Religious practice at Roselle combined Etruscan rites with Roman cults, featuring temple remains comparable to sanctuaries at Fanum Voltumnae and structural types seen in Falerii and Tarquinia. Architectural fragments—capitals, column drums, and terracotta antefixes—parallel examples from Cosa and Orbetello; votive offerings resemble those catalogued at Sant'Omobono. Urban monuments reflect influences from Hellenistic architecture known in Syracuse and Pergamon, while later Christianization aligns with church foundations like those in Tuscania and monasteries tied to Benedict of Nursia traditions.

Decline and Legacy

Roselle declined amid coastal sedimentation, malaria in the Maremma, and shifting trade favoring ports like Pisa and Civita Vecchia, processes comparable to the abandonment trajectories of Populonia and Minturnae.
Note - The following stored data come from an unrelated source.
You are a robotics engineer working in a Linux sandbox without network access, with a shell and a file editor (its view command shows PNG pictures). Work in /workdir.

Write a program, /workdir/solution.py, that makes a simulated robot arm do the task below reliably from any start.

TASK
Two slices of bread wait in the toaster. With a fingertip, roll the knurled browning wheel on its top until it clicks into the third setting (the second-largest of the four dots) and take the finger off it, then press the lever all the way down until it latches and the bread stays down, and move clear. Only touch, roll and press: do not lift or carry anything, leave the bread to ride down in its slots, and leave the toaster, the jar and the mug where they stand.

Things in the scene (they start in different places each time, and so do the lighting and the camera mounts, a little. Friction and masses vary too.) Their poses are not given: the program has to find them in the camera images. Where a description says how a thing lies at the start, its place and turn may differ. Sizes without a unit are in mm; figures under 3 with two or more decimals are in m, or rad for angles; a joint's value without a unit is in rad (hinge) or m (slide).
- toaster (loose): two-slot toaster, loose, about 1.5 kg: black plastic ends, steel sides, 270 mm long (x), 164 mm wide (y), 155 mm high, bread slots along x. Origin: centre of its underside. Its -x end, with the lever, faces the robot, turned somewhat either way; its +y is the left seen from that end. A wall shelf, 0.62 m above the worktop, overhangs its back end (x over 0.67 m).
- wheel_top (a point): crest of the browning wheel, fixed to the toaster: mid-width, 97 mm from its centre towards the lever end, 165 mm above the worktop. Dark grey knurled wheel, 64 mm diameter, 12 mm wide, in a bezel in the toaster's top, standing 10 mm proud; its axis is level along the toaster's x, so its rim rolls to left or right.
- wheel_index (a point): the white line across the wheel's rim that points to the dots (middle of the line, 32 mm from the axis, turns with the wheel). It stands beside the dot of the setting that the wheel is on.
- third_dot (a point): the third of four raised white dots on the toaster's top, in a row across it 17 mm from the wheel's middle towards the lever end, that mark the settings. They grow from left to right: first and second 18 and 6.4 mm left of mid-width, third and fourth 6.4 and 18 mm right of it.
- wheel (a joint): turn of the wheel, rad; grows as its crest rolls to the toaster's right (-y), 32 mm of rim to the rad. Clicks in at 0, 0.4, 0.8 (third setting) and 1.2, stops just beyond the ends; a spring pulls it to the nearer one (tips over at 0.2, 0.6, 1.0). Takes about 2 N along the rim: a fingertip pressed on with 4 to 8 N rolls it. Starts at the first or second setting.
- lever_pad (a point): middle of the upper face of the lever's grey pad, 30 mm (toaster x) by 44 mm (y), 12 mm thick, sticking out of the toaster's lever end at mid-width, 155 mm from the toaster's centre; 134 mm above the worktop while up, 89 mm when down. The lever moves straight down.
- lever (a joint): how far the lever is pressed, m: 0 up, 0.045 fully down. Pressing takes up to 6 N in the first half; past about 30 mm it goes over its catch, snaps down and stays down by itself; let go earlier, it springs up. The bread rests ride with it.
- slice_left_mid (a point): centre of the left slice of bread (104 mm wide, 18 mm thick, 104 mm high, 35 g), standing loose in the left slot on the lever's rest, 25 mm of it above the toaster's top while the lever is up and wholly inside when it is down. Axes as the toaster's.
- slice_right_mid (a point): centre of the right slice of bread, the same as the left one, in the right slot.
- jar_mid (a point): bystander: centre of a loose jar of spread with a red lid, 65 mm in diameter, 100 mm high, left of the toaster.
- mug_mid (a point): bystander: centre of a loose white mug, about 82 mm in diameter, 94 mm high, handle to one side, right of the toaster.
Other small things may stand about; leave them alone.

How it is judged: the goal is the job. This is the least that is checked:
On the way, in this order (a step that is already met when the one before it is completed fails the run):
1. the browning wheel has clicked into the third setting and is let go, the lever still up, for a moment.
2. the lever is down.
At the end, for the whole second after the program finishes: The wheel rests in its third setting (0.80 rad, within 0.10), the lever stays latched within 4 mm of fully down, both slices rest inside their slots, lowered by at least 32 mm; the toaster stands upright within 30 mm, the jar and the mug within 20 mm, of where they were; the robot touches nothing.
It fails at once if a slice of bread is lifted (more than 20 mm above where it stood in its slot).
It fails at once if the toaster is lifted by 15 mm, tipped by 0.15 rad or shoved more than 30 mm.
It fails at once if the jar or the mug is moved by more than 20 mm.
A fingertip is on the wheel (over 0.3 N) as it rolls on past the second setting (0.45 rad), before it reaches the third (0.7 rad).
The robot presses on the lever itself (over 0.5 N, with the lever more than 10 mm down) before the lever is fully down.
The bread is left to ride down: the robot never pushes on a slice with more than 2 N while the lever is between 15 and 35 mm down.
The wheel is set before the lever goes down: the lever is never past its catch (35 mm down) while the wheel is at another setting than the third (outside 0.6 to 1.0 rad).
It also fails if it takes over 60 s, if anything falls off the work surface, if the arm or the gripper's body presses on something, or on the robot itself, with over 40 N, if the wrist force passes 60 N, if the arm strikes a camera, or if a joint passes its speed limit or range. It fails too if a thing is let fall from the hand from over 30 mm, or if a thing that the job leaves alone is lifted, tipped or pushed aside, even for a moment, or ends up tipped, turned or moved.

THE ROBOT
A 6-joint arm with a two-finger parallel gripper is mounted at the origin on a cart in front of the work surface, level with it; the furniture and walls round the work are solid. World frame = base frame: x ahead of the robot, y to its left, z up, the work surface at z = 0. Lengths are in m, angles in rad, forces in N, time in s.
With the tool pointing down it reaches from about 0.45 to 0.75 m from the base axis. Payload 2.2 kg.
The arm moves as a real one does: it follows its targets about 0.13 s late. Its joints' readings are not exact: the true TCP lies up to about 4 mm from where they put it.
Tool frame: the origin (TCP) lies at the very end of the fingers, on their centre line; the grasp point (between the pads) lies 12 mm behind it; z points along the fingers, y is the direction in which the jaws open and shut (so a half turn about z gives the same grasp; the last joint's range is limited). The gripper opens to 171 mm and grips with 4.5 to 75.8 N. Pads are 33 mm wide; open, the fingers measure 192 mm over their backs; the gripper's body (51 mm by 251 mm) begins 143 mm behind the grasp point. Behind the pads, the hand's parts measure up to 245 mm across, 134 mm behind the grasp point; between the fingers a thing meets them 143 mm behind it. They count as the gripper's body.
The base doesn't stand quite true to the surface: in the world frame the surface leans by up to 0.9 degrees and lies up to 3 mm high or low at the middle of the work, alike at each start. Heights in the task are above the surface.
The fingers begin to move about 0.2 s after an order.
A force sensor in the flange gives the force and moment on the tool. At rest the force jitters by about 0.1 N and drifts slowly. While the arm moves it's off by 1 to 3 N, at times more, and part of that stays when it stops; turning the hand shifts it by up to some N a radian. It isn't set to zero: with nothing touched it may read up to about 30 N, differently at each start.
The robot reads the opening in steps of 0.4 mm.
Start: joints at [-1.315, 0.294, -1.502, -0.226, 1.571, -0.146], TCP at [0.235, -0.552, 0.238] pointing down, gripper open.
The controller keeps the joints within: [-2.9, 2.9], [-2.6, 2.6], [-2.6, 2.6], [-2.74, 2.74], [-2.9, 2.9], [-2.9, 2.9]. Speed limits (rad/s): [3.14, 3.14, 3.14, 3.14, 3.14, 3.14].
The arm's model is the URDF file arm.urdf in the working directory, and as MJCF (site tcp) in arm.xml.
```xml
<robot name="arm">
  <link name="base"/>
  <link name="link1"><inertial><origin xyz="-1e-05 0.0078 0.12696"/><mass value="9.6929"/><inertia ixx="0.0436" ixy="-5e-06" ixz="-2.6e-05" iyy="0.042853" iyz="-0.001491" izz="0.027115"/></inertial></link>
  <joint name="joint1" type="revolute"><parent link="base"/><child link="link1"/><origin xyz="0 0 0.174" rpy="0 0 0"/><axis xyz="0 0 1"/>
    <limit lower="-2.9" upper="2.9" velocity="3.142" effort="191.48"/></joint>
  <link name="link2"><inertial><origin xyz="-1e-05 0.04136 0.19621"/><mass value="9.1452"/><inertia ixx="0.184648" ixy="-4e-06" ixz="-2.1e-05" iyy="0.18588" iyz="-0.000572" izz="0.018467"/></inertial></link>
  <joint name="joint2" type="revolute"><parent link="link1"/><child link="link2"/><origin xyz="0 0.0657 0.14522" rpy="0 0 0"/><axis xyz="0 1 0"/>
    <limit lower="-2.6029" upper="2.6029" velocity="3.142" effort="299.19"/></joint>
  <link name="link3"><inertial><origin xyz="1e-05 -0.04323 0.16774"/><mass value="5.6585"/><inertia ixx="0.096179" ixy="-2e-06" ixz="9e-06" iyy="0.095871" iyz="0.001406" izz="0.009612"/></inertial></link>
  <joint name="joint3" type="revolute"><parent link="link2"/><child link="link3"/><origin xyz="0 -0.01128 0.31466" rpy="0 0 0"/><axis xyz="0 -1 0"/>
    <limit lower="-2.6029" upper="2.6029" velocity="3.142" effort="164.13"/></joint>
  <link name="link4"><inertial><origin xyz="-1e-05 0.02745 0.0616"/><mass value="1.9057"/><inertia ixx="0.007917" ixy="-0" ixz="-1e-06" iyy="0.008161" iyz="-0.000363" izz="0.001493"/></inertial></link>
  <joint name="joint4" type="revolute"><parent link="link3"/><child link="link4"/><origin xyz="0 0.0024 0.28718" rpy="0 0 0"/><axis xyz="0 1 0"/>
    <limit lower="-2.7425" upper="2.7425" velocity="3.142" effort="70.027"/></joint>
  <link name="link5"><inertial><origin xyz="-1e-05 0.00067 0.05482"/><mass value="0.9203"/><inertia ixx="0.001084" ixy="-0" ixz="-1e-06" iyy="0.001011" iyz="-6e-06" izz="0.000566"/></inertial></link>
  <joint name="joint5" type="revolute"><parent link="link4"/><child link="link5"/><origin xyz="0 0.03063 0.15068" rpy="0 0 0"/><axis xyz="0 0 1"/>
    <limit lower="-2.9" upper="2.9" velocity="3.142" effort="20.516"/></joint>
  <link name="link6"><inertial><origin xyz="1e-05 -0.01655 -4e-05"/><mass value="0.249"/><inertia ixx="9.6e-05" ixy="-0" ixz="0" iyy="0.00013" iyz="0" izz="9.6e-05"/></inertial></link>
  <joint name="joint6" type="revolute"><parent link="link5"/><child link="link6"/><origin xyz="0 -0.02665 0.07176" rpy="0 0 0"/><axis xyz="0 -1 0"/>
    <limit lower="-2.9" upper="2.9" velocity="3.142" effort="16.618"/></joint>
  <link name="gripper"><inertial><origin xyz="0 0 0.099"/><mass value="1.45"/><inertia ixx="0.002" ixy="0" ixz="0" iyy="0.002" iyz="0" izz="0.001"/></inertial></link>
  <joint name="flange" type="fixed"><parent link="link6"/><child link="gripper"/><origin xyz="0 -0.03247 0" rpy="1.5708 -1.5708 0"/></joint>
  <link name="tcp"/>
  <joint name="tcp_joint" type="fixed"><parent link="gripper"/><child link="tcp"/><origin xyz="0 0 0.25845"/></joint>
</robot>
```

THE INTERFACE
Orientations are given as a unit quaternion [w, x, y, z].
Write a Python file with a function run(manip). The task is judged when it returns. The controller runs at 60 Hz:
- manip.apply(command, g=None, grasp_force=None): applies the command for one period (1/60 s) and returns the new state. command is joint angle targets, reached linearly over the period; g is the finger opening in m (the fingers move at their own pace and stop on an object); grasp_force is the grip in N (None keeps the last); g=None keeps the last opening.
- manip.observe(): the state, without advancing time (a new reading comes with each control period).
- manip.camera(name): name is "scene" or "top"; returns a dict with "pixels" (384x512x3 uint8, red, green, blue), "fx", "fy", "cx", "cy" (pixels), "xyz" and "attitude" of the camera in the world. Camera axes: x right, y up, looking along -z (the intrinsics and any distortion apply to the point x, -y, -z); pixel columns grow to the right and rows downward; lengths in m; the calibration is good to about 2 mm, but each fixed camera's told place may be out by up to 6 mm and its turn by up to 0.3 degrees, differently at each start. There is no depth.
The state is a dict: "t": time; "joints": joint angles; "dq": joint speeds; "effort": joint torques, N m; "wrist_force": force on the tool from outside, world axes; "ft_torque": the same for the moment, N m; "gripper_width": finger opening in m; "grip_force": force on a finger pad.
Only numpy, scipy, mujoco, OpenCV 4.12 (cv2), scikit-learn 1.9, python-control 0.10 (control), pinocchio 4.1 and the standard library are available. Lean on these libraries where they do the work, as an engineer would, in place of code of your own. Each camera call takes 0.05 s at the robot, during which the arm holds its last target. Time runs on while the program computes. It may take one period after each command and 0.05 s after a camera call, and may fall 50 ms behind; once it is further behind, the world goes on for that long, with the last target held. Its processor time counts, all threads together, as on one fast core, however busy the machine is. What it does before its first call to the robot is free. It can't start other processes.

Medieval chronicles mentioning sites such as Grosseto and Magliano in Toscana reference the redistribution of territory and heritage. Scholarly legacy involves contributions from historians and archaeologists including Giovanni Battista de Rossi and institutions like the Istituto Nazionale di Studi Etruschi e Italici, with finds housed in museums such as the Museo Archeologico Nazionale di Grosseto and influencing studies of Etruscan civilization and Roman urbanism.